Pd-catalyzed carbon–carbon cross coupling as Heck and Suzuki in ILs was achieved remarkable progress in the past decade.^33–35 A great number of Pd coupling assisted in ILs i.e. tetraalkyl-ammonium, phosphonium, imidazolium and pyridinium-based systems can be found in the following reviews.^36–39 In addition, supported ILs are developed in order to provide robust, reusable and efficient catalysts.^40,41 Selected examples are; 1-aminoethyl-3-vinylimidazolium bromide ([VAIM]Br) attached on the macromolecular network supported PdNPs⁴² and Pd immobilized on poly(1-aminoethyl-3-vinylimidazolium bromide) coupled with magnetic nanoparticles (Pd/Fe₃O₄@PIL-NH₂) for solvent-free Heck reaction,⁴³ palladium catalysts anchored on gel-supported ionic liquid-like phases (g-SILLPs) in Heck coupling,⁴⁴ assembly of PdCl₂ in IL brushes for coupling of iodoarenes with acrylic acid in water,⁴⁵ IL/Pd(OAc)₂ on the mesoporous SBA-15 for Heck reaction,⁴⁶ N-heterocyclic carbene (NHC)/Pd supported on IL-functionalized graphene oxide for Suzuki coupling,⁴⁷ NHC/Pd complex supported IL-modified SBA-16 for the Suzuki and Heck reactions,⁴⁸ functional IL modified Fe₃O₄/PdNPs for biaryl formation via Suzuki coupling⁴⁹ and PIL entrapped magnetic nanoparticles/Pd for the solvent-free Heck reaction.⁵⁰

In continuation of our previous report on the preparation of different type of heterogeneous Pd catalysts,^51–53 and considering the outstanding characteristics of block copolymers and PILs, herein we reported a proper strategy for the preparation of thermo-responsive PNIPAM-b-PIL via RAFT method. The corresponding Pd catalyst was produced through the immobilization of PdNPs onto this block copolymer. Afterwards, the potency of the Pd catalyst was examined in C–C coupling (Mizoroki–Heck and Suzuki–Miyaura).

2. Experimental

2.1. General remarks

2.1.1. Materials. Azobisisobutyronitrile (AIBN, Merck, 98%) and N-isopropylacrylamide (NIPAM, Acros, 99%) purification was performed via re-crystallization from methanol and n-hexane respectively. 4-Vinylpyridine (4-VP, Sigma-Aldrich, 95%) was refined through vacuum distillation. 2-(Dodecylthiocarbonothioylthio)-2-methylpropionic acid (DDMAT, Sigma-Aldrich, 98% HPLC) make dried under vacuum, preliminary to use. 1,4-Dioxane (Fluka, 99.5%) dried initially using CaCl₂ and then by refluxing in the presence of sodium wire. 1,3-Propanesultone (Sigma-Aldrich, 98%) was used as obtained.

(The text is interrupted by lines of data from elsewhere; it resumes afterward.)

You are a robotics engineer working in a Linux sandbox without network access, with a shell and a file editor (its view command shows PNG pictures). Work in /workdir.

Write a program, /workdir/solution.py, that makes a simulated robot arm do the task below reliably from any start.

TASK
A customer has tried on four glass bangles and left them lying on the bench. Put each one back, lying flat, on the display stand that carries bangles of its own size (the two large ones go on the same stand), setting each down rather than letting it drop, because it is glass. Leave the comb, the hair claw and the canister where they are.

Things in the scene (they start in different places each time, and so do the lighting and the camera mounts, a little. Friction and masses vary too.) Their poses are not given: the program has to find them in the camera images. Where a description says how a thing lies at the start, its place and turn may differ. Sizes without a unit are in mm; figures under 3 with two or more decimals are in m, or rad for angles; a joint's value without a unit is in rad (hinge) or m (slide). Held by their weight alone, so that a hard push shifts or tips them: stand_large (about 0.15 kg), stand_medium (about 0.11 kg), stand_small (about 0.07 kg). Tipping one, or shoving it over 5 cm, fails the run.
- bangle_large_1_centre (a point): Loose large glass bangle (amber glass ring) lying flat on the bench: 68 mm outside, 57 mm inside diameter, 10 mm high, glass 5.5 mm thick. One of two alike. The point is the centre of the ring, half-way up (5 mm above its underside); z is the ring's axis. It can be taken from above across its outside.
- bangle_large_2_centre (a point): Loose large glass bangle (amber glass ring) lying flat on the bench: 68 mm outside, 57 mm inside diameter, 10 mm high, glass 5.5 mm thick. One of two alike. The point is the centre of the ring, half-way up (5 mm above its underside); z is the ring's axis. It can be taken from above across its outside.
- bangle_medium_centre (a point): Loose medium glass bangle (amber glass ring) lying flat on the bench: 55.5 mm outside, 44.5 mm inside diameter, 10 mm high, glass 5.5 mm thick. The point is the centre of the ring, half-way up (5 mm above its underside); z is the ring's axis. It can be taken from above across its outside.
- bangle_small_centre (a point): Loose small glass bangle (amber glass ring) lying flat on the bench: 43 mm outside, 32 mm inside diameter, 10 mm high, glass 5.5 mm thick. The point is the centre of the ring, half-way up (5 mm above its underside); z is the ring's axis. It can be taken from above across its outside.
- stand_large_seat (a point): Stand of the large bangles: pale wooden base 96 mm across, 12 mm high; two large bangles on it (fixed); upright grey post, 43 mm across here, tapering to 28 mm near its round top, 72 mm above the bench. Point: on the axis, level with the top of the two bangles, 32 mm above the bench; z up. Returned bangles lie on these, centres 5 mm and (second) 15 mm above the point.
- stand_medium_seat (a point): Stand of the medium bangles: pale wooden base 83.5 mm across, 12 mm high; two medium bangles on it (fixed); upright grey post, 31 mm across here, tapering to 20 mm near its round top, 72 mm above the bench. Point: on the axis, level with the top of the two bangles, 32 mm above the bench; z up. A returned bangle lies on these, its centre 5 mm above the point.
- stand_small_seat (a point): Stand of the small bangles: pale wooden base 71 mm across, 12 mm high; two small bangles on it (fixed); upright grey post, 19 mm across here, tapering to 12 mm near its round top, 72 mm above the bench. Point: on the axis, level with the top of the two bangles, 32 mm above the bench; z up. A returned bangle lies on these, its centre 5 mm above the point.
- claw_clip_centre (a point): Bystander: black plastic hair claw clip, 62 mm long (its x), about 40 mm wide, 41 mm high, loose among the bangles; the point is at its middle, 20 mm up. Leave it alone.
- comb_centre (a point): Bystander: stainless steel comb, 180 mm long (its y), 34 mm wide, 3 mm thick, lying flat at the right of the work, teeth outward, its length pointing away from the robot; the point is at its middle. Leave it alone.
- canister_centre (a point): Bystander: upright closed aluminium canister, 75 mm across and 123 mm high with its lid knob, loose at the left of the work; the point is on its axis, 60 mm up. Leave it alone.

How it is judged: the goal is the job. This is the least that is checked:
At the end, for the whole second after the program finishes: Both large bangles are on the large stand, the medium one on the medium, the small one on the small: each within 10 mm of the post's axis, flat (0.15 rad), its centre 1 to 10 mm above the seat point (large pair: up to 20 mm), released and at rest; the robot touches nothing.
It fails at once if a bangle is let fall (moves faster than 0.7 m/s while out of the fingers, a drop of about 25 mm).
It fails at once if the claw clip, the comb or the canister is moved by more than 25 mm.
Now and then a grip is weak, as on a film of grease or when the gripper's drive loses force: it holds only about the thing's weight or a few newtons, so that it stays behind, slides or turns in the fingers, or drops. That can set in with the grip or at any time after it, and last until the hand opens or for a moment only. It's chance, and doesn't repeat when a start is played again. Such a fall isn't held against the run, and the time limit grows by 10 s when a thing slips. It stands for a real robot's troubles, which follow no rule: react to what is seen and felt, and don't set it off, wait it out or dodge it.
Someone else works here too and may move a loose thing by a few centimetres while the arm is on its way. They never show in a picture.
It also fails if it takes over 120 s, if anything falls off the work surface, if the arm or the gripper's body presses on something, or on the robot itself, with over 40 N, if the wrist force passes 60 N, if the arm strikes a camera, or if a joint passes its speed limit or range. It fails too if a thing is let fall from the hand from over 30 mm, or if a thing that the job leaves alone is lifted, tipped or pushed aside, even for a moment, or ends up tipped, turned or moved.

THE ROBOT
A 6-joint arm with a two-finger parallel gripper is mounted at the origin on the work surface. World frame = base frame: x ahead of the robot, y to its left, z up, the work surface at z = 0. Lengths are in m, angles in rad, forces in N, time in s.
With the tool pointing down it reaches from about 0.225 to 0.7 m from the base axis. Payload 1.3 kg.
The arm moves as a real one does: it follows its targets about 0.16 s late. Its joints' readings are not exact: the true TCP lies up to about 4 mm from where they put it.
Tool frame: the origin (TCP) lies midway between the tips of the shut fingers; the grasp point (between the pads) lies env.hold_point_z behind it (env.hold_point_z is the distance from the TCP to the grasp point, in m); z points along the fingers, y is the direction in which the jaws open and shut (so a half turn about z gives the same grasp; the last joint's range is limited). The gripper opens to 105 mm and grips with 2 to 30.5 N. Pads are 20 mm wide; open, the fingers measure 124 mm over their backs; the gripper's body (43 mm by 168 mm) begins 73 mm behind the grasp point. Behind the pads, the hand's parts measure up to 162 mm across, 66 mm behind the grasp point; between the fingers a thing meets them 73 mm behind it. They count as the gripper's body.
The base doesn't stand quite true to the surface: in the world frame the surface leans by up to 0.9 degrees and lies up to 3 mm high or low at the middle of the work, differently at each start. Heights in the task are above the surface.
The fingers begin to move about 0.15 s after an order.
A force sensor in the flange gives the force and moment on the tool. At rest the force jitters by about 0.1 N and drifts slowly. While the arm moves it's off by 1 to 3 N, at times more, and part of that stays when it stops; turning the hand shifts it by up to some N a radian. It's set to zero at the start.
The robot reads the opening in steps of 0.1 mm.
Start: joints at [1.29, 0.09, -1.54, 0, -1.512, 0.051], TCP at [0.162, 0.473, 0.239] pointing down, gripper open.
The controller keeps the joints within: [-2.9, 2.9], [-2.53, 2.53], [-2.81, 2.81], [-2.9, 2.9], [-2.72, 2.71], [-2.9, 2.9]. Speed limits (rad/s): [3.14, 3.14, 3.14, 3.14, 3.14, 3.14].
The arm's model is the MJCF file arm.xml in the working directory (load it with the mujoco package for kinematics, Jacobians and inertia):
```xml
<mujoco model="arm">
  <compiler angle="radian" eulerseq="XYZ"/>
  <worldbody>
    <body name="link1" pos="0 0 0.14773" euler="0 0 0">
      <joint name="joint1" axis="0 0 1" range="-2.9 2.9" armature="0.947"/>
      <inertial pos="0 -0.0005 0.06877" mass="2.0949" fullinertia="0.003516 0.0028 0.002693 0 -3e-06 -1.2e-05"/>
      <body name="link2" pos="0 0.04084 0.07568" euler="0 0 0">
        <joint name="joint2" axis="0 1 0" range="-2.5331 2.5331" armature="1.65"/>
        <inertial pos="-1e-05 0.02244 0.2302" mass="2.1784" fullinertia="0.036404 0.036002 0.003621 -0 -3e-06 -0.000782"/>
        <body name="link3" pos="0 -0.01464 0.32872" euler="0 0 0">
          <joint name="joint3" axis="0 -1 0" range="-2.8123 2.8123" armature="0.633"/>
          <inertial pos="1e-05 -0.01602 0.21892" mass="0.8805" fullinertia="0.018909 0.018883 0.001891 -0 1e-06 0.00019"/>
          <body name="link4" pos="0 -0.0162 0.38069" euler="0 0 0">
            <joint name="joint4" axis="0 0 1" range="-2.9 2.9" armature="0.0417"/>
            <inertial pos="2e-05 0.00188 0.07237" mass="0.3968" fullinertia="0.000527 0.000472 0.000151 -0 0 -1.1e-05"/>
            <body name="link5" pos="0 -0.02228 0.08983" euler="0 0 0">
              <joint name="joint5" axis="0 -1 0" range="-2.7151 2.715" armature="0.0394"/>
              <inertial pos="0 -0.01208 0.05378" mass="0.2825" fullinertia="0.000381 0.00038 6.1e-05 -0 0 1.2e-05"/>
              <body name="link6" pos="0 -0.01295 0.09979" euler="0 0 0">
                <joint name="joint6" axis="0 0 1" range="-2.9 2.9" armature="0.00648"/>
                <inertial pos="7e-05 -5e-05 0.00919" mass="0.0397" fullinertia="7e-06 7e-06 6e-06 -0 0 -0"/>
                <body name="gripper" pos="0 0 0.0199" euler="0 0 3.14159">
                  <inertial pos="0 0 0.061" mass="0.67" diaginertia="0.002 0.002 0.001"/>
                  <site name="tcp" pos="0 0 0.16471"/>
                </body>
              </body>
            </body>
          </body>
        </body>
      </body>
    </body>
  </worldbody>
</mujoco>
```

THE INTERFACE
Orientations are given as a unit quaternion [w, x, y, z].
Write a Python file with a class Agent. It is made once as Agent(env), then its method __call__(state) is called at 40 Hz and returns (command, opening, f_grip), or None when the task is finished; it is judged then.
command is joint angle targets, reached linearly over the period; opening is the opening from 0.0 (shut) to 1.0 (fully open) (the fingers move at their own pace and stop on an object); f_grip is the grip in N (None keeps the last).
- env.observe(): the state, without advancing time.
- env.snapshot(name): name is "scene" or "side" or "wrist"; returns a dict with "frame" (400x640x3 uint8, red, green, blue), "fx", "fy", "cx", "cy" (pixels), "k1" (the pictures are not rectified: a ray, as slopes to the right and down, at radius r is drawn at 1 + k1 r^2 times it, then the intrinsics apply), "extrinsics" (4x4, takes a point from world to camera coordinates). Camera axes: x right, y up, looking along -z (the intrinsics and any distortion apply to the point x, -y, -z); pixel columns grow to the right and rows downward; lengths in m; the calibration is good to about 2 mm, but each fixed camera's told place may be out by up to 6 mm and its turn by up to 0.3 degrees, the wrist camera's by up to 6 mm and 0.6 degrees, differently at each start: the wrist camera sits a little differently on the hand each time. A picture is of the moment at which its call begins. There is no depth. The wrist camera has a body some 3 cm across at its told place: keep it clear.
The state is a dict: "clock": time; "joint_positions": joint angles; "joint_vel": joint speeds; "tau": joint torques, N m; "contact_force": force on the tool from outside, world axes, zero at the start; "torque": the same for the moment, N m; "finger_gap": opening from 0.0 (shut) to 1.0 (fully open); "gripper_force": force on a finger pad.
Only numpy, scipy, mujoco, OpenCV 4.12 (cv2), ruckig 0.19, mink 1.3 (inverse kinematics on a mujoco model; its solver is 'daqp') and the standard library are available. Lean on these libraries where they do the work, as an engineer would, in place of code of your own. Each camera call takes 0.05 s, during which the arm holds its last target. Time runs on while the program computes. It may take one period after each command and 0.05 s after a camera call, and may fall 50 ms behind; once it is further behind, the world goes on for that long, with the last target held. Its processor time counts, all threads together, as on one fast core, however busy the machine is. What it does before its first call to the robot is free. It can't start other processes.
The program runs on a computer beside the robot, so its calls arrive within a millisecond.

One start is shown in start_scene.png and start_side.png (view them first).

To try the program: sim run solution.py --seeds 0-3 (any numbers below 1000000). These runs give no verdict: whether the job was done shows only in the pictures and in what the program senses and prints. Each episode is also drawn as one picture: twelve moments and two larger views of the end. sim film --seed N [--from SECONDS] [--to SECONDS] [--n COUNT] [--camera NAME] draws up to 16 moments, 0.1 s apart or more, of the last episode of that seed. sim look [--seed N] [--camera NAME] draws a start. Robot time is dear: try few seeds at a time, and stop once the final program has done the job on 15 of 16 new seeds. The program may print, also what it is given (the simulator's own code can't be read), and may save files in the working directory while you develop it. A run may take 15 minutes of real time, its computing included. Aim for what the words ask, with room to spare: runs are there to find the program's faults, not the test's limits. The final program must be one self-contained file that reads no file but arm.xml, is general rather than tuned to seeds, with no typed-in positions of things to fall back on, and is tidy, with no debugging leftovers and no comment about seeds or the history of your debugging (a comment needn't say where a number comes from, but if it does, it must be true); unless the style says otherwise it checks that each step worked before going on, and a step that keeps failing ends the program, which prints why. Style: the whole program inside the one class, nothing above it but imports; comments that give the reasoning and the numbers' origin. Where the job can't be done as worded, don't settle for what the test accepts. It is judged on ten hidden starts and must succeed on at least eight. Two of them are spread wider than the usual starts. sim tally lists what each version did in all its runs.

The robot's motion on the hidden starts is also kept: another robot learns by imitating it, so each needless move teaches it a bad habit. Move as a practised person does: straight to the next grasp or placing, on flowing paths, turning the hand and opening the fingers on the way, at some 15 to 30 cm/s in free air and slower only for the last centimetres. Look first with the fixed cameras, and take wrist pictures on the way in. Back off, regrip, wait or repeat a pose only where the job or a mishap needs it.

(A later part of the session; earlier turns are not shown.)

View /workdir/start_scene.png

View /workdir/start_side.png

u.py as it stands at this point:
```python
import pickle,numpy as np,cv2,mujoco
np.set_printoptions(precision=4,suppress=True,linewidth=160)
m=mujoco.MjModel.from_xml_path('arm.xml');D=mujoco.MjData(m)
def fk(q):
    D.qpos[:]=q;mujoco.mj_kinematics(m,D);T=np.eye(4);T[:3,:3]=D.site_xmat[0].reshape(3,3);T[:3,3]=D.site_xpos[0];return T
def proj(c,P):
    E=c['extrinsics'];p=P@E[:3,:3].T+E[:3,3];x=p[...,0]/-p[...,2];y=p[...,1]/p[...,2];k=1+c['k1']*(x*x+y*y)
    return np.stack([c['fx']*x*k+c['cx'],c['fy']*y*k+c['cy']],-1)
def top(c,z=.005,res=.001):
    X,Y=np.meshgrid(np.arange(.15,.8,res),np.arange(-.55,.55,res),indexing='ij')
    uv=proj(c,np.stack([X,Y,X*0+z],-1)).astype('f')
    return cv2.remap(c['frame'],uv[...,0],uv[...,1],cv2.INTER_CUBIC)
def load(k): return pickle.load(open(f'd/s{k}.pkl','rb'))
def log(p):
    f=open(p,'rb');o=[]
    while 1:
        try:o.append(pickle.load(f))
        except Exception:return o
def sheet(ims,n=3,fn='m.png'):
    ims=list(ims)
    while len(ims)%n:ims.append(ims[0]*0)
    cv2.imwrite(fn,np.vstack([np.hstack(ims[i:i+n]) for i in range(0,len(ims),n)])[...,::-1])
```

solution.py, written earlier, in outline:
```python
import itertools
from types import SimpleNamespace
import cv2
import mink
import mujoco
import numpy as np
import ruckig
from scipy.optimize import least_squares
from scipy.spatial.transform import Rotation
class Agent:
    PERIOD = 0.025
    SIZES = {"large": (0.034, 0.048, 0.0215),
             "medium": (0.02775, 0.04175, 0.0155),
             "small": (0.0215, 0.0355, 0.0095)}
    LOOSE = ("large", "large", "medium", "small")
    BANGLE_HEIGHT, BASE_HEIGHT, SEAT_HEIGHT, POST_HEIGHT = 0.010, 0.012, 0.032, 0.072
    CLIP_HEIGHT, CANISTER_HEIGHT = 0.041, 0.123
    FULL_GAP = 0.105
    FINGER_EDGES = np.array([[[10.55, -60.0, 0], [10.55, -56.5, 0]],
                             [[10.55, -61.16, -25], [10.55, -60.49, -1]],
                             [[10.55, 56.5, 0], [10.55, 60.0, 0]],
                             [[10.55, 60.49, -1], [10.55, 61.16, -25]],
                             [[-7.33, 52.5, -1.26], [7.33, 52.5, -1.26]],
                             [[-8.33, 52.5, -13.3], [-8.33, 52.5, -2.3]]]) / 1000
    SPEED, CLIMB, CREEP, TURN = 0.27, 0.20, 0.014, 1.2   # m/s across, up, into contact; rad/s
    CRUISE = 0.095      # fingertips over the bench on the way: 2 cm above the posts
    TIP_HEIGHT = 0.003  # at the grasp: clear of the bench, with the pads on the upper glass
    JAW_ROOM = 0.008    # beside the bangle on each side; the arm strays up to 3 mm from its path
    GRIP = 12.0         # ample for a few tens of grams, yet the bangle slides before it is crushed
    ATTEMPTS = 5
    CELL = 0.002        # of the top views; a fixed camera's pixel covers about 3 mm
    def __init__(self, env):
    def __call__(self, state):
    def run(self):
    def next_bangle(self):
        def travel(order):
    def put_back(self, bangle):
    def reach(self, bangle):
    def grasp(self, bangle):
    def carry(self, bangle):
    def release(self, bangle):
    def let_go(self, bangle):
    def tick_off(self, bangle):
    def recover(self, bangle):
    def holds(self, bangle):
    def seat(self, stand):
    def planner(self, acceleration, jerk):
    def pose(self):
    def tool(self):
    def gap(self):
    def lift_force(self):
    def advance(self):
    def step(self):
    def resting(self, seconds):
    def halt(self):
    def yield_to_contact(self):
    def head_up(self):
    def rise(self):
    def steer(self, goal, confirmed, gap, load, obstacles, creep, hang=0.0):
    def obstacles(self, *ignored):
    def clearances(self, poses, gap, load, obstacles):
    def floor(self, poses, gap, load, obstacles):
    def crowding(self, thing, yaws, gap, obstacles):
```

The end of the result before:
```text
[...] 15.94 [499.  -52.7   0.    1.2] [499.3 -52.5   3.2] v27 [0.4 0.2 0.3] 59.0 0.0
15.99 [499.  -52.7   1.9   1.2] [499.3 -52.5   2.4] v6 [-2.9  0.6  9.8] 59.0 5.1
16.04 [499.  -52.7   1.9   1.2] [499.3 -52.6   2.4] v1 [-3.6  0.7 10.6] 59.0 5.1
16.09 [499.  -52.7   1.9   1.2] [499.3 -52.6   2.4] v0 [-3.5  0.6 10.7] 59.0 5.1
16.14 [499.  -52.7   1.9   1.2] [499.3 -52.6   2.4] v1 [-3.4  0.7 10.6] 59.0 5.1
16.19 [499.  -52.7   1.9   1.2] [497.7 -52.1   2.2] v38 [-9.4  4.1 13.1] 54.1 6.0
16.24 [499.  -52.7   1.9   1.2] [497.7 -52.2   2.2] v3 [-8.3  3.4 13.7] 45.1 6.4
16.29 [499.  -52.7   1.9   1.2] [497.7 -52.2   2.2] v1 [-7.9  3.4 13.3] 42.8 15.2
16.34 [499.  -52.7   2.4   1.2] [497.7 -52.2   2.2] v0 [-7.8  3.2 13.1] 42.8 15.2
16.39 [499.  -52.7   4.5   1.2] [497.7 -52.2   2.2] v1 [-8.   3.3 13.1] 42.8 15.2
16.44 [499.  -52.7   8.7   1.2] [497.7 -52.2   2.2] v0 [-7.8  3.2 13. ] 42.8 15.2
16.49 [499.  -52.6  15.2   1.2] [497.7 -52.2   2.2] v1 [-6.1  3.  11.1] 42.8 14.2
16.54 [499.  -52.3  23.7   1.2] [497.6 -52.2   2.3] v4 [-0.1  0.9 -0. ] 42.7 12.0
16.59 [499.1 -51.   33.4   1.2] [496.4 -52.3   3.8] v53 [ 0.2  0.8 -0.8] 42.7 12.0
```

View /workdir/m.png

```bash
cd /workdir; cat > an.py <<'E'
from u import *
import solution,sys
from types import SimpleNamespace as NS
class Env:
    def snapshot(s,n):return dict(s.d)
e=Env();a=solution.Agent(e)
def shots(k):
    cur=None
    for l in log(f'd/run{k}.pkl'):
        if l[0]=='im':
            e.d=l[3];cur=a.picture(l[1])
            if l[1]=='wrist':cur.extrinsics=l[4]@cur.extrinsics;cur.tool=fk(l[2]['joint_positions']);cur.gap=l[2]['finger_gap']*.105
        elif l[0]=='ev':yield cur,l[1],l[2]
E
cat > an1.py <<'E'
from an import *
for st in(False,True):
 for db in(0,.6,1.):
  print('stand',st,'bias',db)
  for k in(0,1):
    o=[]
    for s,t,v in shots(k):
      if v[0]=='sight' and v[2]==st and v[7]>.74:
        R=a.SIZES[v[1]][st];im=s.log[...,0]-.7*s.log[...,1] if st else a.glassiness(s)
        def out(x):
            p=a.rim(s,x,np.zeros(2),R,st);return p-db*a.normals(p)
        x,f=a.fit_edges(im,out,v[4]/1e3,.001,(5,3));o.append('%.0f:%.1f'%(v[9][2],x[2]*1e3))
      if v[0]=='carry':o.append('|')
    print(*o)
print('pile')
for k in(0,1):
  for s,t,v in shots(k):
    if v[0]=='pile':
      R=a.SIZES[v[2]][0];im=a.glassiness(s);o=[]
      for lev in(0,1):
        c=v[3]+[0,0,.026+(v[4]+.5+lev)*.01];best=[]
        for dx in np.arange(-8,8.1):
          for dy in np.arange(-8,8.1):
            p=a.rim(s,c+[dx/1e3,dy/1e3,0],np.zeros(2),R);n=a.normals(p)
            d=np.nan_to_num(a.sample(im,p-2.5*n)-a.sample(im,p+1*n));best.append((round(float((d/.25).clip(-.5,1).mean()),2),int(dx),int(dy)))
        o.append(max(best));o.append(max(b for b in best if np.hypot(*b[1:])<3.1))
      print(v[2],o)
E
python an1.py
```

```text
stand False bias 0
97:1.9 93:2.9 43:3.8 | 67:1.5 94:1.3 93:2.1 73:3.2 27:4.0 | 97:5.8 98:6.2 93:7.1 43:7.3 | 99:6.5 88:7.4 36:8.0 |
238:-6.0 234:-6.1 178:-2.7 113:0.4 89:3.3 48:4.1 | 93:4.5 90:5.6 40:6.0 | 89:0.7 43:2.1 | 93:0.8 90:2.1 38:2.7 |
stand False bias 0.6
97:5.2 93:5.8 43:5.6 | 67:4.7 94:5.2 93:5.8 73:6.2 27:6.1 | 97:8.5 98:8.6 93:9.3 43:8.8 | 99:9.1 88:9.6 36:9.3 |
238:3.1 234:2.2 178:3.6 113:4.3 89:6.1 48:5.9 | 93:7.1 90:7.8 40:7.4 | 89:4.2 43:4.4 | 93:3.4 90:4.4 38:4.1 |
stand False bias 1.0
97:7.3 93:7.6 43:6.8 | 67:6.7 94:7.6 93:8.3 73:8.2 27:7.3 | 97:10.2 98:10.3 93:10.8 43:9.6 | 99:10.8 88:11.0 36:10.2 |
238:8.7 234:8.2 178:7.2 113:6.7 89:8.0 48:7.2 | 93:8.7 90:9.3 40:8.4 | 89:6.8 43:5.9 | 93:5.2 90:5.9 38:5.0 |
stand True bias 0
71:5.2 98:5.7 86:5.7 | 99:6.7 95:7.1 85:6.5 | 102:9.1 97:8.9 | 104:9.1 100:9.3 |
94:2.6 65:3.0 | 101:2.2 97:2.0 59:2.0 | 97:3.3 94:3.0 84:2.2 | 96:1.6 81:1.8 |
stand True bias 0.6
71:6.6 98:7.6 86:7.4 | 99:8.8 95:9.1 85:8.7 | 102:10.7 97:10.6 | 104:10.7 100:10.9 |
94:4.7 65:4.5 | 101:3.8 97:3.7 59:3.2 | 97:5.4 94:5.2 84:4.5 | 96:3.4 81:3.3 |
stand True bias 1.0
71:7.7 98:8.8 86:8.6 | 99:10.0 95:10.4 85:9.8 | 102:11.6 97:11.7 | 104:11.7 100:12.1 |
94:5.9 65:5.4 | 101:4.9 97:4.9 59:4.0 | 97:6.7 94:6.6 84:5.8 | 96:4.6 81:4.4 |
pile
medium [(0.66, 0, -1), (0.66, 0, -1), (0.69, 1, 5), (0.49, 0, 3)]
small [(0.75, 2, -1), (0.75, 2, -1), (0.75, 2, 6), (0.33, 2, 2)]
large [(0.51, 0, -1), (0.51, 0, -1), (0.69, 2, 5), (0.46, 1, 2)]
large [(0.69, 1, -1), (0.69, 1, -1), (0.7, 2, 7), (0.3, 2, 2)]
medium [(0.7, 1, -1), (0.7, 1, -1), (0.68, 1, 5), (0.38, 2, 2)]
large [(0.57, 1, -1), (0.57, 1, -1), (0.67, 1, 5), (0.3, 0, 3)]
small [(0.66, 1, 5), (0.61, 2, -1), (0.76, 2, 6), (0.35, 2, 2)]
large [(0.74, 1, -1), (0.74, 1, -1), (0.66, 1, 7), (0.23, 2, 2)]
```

2.1.2. Characterization systems. Coupling products were recognized by FT-IR and NMR and comparison with genuine specimens. Monitoring the progress of the coupling reactions performed by thin layer chromatography (TLC) using silica-gel plate (polygram SIL/UV 254). UV-Visible (CECIL CE7250 spectrophotometer), IR (Shimadzu FTIR-8300 instrument) and NMR (250 or 400 MHz Bruker Avance DPX apparatus in acetone-d₆ or D₂O) spectroscopy were used for collecting the corresponding spectra. Varian, Vista-Pro ICP-OES analyzer was employed for measuring the Pd content of the catalyst. TG/DTA data (Perkin-Elmer Pyris Diamond appliance) was derived under the condition of r.t up to 800 °C temperature range and heating ramp rate of 10 °C min⁻¹ under N₂ gas in Pt pans. X-Ray powder diffraction (XRD) graphs was gained using X-ray diffractometer (Bruker AXS D8-Advance, Cu Kα radiation of λ = 1.541874 Å and 10 to 90° of 2θ scan range at ambient temperature). Determining polymer ingredient was achieved by energy-dispersive X-ray spectroscopy (EDX, VEGA3 TESCAN). Scanning electron images were gathered on VEGA3 TESCAN microscope at 20 kV. Gold coating before SEM photography was implemented by VEGA3 TESCAN sputter coater. Transmission electron pictures acquired by 200 kV JEOL, JEM-2100F Philips TEM implement. Elemental analyzer of FIASHEA 1112 thermo finningan model was used for investigation of elemental composition of specimens. Hydrodynamic size of polymers and the charge of ionic liquids were achieved through dynamic light scattering (DLS) (NANO-flex) and zeta seizer (ZETA-check Particle Charge Reader) respectively.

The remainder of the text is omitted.